My mum used to make massive batches of her special shortbread every year for Christmas when I was a kid. Now that we're all grown up, she doesn't do a lot of baking, so if I want shortbread (and I often do), I make them myself.
Shortbread has very few ingredients, so I like to make sure they're good quality...
Natural golden unrefined caster sugar, unsalted Danish butter (a step up from my usual Safeway homebrand butter! - I saw an ad for it in a glossy magazine and succumbed), regular flour and rice flour.
Ooh... I love how the golden caster sugar is more, well, golden than regular caster sugar!
The recipe I use is adapted from a recipe for wholemeal shortbread from an Australian Women's Weekly cookbook, The Big Book of Beautiful Biscuits. Mum always makes them with the line down the middle, like the book suggests, and this, in turn, is how I decorate my shortbread. I like eating them one half at a time, taking small nibbles from one side. I didn't realise until last Saturday, when Duncan pointed it out to me, that they look like big panadols. They taste a lot better though, and with their crumbly texture and sweet buttery flavour, they make me feel better than any panadol ever could.
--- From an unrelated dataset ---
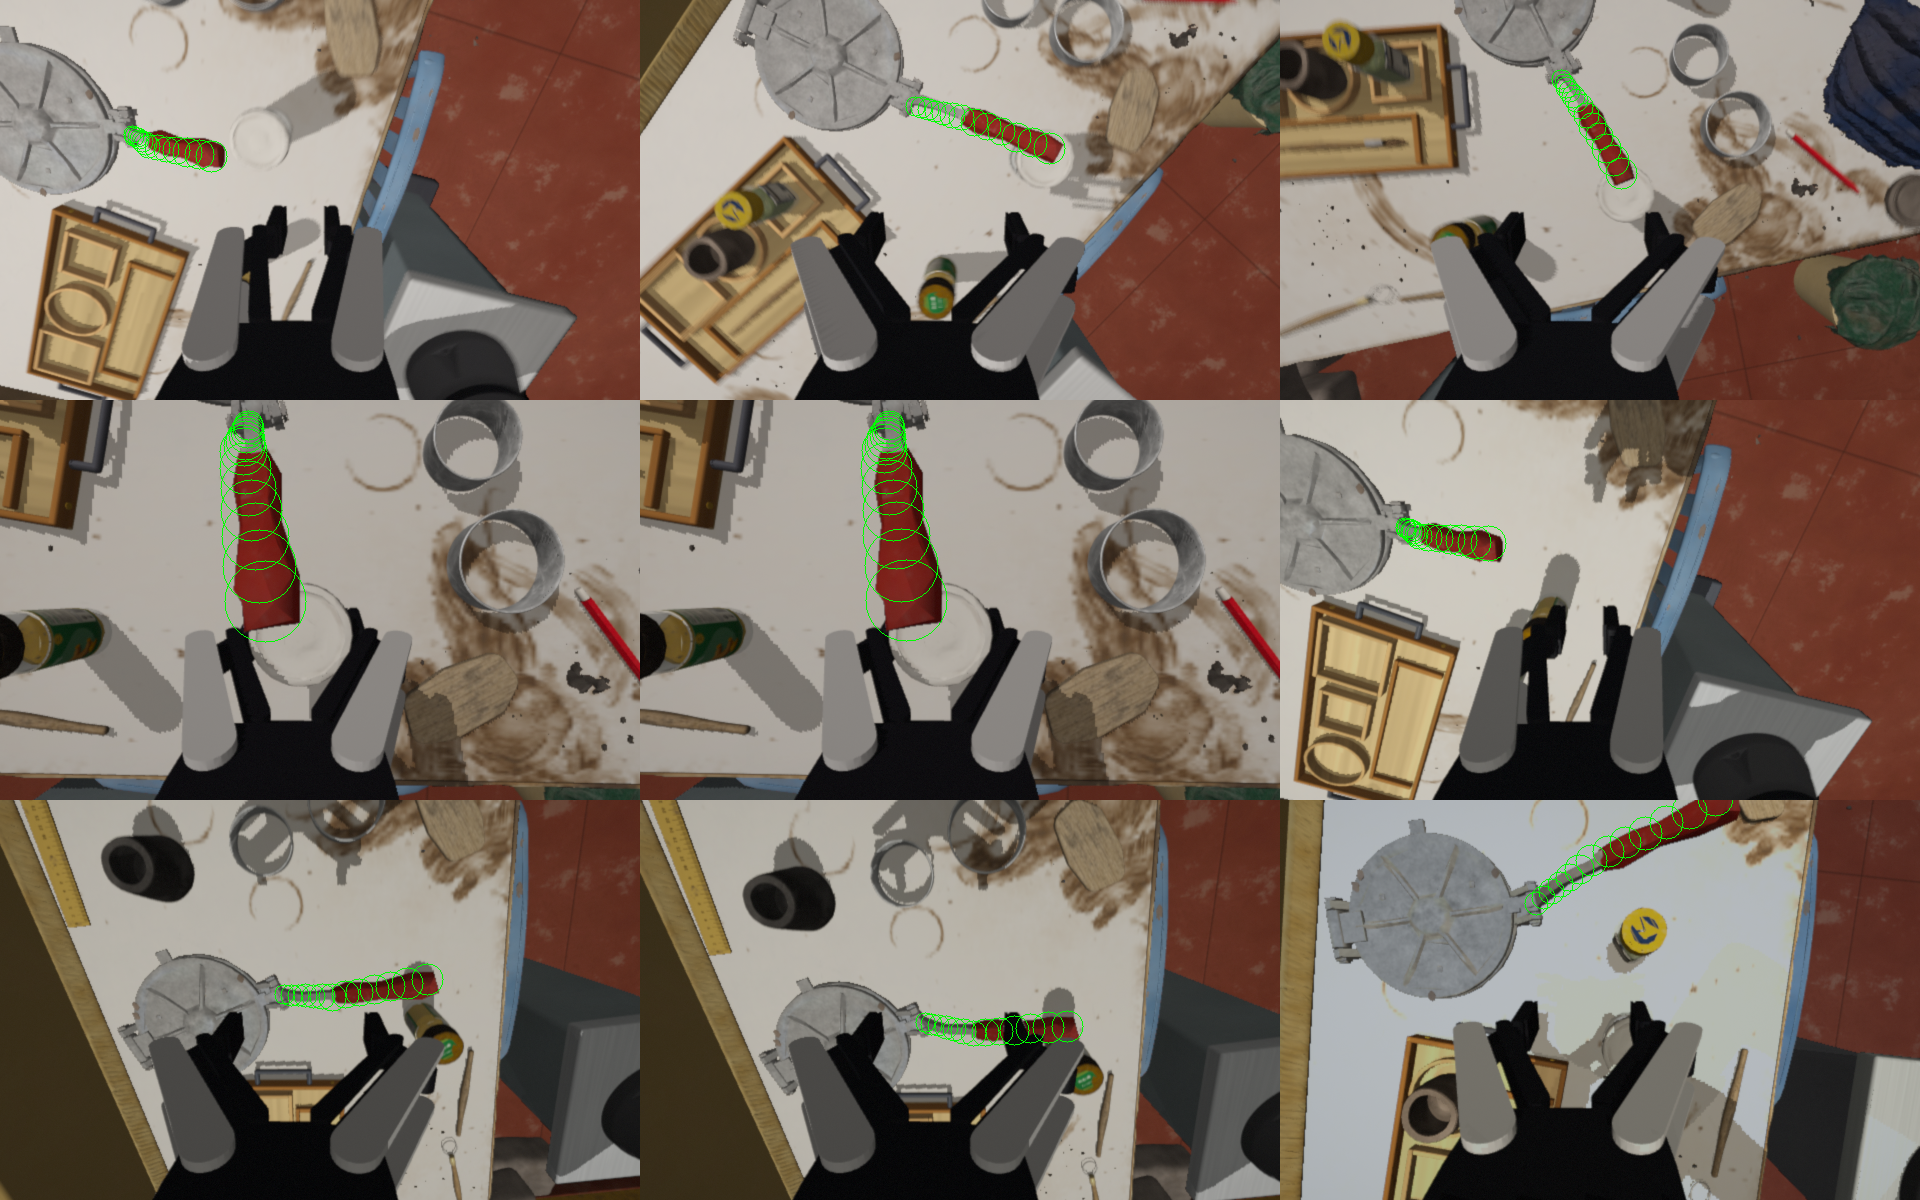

Special Christmas Shortbread
Adapted from The Big Book of Beautiful Biscuits
250g unsalted butter, at room temperature
1/2 cup castor sugar
2 1/2 cups plain flour
1/2 cup rice flour
Preheat oven to 170C.
Combine butter and sugar in the bowl of an electric mixer, and beat until pale and fluffy. Add sifted dry ingredients and mix well together to form a firm dough. Turn out on to lightly floured surface and knead until smooth. Roll out to 1cm thickness. Cut out rounds using a 4cm floured cutter. Place on lined oven trays. Mark lightly in half with a knife, being careful not to cut all the way through. Bake for 35 minutes, or until lightly browned. Cool on tray.
Makes approximately 35.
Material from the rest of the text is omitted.